When, in his 1919 essay, “Tradition and the Individual Talent,” Eliot made his famous call for “depersonalization” in poetry —
What is to be insisted upon is that the poet must develop or procure the consciousness of the past and that he should continue to develop this consciousness through his career.
What happens is a continual surrender of himself as he is at the moment to something which is more valuable. The progress of an artist is a continual self-sacrifice, and continual extinction of personality.
There remains to define this process of depersonalization and its relation to the sense of tradition…
— to the extent that the process of the poet is one with the poet’s progress through the sentences which make up her or his poem, I suspect Eliot was referring to the identical process I spoke of above, involving at least the provisional suspension of intention, consciousness, and reason, i.e., personality. Moreover I suspect Winters recognized it as such. And on the strength of that recognition, he condemned the author.
In his book Hart Crane and the Homosexual Text, the late Thomas Yingling cites a passage from Crane’s 1925 essay, “General Aims and Theories,” as expressing the very opposite of what Eliot, above, was calling for.

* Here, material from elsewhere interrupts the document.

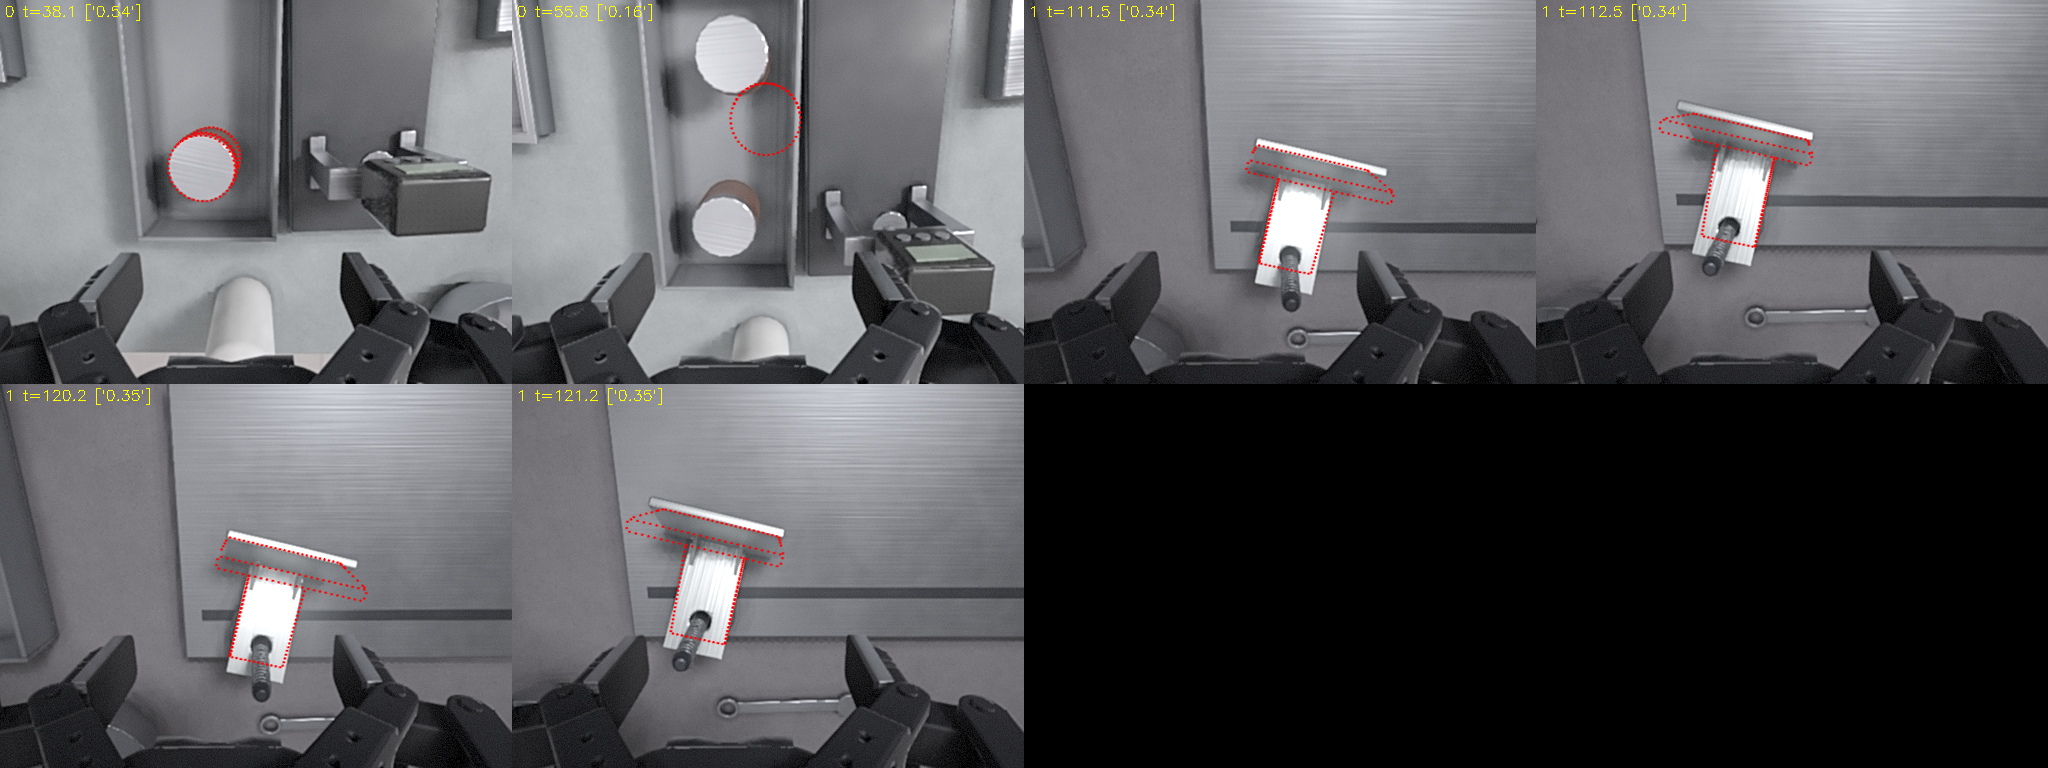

Crane put together these notes for Eugene O’Neill when O’Neill was contemplating writing an introduction to Crane’s first collection, White Buildings: “It seems to me that the poet will accidentally define his times well enough simply by reacting honestly and to the full extent of his sensibilities to the states of passion, experience and rumination that fate forces on him, first hand.”
I think, however, that the notion of an accidental definition, the idea of an honest reaction to the states of passion, experience, and rumination to the full extent of his sensibilities is a poet speaking of, yet again, the identical creative experience in which intention (or whatever produces the “intention” effect), consciousness, and reason must not be employed too early — before there is material for them to accept or reject — and are signs that Crane and Eliot are speaking of the same phenomenon. The difference in how they speak about it has to do with what, as it were, each sees as fueling what I have called that “ill-understood faculty of mind” that first produces language. In 1919, Eliot saw it as literature. In 1925, Crane saw it as passion, experience, and rumination.